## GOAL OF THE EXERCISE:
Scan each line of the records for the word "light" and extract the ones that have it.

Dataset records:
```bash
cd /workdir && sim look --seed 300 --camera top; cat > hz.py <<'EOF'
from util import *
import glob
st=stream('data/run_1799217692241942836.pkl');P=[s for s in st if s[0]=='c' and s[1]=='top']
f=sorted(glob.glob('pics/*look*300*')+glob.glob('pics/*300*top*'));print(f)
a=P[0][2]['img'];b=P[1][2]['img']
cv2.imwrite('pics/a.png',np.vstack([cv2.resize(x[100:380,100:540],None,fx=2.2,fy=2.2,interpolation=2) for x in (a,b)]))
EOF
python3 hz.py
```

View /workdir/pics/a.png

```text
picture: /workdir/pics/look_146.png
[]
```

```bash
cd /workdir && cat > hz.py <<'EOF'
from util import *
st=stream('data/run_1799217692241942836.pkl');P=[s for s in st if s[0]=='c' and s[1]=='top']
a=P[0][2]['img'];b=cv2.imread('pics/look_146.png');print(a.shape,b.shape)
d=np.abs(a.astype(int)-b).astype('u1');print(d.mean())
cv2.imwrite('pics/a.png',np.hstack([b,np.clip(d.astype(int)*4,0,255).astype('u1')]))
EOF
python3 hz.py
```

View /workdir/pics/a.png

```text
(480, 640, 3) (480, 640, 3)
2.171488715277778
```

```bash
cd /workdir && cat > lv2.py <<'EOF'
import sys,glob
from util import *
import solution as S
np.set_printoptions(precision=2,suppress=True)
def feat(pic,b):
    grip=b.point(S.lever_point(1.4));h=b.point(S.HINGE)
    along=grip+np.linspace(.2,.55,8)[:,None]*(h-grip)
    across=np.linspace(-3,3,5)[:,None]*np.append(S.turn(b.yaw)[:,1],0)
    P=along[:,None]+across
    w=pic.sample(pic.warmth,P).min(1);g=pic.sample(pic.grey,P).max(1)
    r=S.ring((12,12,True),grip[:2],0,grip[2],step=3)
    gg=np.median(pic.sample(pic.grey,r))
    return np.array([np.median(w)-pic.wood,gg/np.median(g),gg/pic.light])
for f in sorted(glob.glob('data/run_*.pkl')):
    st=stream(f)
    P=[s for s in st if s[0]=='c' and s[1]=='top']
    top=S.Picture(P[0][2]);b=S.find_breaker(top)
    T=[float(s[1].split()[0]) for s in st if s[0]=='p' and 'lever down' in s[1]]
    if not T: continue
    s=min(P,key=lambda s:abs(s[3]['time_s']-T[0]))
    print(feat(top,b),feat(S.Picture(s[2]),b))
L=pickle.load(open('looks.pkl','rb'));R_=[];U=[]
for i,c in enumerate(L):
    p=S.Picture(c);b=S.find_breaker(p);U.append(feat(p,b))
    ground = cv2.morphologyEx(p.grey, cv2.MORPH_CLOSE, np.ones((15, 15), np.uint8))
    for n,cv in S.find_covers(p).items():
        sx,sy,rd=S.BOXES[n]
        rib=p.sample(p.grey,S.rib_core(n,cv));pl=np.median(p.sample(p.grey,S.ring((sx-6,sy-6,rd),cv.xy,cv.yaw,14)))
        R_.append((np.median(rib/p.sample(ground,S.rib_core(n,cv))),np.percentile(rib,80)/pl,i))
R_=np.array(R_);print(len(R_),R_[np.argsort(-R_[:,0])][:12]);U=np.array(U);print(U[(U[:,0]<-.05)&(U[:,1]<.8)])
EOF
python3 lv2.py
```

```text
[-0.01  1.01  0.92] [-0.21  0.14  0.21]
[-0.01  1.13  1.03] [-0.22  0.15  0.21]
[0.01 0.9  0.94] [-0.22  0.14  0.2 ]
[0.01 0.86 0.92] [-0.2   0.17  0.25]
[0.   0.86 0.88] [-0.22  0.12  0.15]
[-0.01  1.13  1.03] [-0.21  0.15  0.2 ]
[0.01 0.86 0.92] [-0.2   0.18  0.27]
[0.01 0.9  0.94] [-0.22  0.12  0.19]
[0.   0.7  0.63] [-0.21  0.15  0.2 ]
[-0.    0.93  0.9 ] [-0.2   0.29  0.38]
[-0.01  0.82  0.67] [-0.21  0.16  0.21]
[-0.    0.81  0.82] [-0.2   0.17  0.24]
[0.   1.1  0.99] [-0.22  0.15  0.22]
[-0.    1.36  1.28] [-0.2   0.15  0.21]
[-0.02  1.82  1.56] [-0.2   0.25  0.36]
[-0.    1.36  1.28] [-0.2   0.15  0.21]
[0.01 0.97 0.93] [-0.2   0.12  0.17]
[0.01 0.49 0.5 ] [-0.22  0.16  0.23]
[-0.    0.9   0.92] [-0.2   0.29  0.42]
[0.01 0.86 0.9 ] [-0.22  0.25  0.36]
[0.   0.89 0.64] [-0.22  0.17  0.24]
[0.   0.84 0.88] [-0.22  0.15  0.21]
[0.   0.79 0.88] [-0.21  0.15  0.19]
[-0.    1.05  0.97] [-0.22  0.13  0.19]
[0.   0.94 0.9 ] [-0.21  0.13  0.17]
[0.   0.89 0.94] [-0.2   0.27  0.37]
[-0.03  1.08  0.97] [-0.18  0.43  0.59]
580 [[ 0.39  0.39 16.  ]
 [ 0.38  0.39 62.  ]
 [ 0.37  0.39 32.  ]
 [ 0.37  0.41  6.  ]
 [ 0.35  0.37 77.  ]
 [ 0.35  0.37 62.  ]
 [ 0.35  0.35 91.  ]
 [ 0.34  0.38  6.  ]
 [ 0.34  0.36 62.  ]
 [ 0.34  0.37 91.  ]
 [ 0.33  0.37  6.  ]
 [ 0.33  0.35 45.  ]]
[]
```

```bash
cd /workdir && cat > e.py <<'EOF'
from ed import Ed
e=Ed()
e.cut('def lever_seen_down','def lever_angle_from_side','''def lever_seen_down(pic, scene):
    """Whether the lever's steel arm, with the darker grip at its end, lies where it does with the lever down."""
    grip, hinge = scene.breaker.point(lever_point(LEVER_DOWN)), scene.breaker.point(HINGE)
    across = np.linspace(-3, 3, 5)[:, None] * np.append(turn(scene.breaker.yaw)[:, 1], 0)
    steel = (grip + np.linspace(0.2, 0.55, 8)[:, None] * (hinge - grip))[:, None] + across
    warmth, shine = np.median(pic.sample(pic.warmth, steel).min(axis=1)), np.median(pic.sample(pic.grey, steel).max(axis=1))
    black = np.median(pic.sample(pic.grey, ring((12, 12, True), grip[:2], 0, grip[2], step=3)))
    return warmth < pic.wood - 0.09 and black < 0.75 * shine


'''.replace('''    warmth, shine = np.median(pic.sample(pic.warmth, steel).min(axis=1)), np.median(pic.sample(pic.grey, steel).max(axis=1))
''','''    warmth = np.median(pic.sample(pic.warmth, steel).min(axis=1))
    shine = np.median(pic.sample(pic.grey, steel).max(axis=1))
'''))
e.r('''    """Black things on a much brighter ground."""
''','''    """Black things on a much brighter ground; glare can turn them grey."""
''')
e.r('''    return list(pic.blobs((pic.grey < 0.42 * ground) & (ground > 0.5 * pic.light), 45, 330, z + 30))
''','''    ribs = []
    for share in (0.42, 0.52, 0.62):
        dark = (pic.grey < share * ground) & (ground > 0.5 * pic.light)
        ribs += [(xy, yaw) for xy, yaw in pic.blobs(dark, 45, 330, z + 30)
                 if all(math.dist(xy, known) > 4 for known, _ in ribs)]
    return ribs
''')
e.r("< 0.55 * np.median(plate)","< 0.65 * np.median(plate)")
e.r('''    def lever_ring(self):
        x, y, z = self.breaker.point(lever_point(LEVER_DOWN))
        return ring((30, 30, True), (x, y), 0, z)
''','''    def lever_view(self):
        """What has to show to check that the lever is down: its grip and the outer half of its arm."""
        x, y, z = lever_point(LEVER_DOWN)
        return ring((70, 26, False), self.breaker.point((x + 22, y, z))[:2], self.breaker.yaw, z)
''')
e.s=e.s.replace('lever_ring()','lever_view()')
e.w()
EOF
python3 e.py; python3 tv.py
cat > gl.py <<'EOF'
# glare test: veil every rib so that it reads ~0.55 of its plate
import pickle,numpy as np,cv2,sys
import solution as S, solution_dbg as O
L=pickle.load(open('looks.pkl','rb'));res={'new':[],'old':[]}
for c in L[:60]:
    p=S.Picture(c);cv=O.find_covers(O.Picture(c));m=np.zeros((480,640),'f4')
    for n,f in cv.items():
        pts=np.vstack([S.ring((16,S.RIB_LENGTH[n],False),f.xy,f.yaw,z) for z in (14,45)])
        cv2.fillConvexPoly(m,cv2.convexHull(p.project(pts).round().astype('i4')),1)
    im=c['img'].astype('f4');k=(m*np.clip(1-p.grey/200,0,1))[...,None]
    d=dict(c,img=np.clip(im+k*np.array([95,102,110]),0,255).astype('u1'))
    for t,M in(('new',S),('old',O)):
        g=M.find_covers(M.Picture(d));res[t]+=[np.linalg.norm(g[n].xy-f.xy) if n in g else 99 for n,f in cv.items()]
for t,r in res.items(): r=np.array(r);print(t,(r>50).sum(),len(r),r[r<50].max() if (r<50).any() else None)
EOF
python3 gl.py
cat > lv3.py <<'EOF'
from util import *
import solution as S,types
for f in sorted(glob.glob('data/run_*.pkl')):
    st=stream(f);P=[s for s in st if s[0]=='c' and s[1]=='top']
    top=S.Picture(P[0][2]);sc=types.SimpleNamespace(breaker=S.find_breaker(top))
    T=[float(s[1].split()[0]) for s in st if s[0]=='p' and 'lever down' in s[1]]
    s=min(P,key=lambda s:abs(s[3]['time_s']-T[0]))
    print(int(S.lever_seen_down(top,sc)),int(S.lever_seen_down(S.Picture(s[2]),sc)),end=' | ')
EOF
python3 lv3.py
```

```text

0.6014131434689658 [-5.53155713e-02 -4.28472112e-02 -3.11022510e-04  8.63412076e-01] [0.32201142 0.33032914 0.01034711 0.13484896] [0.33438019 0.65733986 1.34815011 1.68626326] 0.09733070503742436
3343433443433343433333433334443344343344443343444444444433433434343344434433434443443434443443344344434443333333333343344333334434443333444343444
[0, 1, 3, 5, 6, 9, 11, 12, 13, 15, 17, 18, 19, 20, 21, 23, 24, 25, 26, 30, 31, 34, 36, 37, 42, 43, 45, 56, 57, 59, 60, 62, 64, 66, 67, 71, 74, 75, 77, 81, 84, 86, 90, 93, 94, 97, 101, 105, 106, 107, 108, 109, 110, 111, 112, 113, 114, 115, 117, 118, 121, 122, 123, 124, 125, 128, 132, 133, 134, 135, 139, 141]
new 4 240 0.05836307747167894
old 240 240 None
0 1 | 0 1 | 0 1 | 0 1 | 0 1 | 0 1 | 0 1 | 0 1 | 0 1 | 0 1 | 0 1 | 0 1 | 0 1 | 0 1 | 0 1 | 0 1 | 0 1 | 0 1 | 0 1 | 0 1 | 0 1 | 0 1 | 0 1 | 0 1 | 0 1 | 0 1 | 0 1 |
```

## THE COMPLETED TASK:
    return np.array([np.median(w)-pic.wood,gg/np.median(g),gg/pic.light])
e.r('''    return list(pic.blobs((pic.grey < 0.42 * ground) & (ground > 0.5 * pic.light), 45, 330, z + 30))
        dark = (pic.grey < share * ground) & (ground > 0.5 * pic.light)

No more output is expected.